Bass strings changing scale

Ron Nossaman RNossaman@KSCABLE.com
Sun, 02 Dec 2001 17:14:42 -0600


>You talked of "blending impedance".  I asked perfectly civilly, as 
>did another, what this meant, and gave you an opportunity to show how 
>you would apply a received formula to a particular case.  You first 
>provide a very equivocal assessment of the formula without any 
>further explanation and then when asked how you apply it, you resort 
>to pained language as though I'd offended you.

And I answered the question, posting a formula used as an indicator. I have
no knowledge of how this formula was arrived at, just it's source and
proposed usage. Now again, what did I say to indicate otherwise?

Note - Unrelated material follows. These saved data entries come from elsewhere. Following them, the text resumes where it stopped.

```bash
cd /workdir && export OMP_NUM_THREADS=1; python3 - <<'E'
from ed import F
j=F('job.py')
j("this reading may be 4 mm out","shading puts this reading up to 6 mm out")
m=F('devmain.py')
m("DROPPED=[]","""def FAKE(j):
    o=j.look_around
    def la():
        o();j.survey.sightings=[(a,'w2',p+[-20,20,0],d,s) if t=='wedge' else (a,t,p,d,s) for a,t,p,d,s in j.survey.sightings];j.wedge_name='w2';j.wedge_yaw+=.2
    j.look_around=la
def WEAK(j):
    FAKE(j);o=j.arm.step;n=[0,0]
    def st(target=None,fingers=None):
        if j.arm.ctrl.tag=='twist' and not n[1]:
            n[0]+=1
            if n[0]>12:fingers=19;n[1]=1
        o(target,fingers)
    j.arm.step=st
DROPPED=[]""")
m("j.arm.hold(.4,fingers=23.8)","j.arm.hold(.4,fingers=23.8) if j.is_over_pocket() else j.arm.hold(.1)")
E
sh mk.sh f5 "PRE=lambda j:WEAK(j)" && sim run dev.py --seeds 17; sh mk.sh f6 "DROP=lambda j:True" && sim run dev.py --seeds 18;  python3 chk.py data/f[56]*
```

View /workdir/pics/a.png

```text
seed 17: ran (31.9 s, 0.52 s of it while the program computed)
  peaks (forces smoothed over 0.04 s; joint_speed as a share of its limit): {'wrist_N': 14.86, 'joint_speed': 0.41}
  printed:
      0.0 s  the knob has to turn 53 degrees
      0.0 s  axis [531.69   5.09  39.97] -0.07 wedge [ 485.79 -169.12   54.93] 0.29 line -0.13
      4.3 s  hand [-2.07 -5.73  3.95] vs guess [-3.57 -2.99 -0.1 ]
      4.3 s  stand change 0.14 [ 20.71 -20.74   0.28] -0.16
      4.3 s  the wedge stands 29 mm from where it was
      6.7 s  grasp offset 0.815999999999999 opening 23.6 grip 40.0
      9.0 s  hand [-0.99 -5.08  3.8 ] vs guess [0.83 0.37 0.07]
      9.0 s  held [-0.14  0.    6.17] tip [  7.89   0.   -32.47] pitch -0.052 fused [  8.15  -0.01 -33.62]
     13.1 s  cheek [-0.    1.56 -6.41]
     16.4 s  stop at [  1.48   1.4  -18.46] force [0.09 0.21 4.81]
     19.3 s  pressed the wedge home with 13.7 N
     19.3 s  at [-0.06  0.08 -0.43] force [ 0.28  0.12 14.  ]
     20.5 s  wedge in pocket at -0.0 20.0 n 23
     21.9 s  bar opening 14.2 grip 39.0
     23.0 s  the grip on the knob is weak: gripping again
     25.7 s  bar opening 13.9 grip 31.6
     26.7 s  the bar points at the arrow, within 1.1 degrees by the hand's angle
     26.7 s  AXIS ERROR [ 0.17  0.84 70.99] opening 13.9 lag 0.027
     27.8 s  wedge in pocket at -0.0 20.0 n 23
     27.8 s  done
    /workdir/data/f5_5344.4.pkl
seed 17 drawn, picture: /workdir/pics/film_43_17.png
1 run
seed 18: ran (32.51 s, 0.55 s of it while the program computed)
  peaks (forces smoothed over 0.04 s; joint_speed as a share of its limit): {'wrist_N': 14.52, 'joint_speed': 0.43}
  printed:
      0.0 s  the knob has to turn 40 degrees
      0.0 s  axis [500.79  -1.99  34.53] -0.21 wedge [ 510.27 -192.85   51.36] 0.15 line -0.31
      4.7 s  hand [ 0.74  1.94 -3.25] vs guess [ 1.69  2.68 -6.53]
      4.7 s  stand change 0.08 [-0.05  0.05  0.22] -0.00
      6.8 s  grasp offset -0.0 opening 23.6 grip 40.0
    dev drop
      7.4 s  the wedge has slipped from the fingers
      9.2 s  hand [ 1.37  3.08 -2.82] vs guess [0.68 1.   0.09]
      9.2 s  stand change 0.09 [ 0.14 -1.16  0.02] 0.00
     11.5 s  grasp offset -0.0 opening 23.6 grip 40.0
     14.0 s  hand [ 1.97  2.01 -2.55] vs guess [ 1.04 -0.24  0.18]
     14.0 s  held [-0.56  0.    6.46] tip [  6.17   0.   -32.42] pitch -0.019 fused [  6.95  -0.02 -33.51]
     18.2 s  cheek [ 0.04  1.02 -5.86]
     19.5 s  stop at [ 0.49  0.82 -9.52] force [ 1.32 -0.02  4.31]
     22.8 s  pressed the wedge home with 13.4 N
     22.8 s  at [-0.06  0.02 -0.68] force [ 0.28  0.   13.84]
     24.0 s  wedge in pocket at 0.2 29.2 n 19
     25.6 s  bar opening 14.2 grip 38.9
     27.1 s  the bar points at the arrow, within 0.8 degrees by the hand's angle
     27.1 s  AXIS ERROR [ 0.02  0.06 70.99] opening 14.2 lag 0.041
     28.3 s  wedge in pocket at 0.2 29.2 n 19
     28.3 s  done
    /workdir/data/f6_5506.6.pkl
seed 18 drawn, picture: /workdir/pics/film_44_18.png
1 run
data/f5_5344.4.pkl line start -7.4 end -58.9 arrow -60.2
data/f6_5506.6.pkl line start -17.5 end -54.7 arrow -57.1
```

>Since you are so keen on declarative technology, for once you can 
>justify just one of your theories.  From the little you have revealed 
>of your treatment of the bass scale  previously I have gathered that 
>it is probably unmatched in the history of the past 150 years and 
>wonder why some talented and genial maker has not by chance hit upon 
>anything remotely similar in all of their years of experimentation, 
>but now I am giving you the chance to show me that I've got the wrong 
>end of the stick and that your bass scalings are what we've all been 
>waiting for.

This pretty well makes my point. My superficial descriptions of what I do
were dismissed by you with this same observation, and a declaration that a
string configuration at 55% of breaking was at "dangerously high" tension
in spite of it's having replaced the original at 66%. I have no reason to
expect anything more productive with a sample scale along those same lines.
It's not how it was done for the last 150 years, so it can't possibly work.


> I don't set myself up as anybody's guru.

Nor do I. Try out the formula and let me know what you think.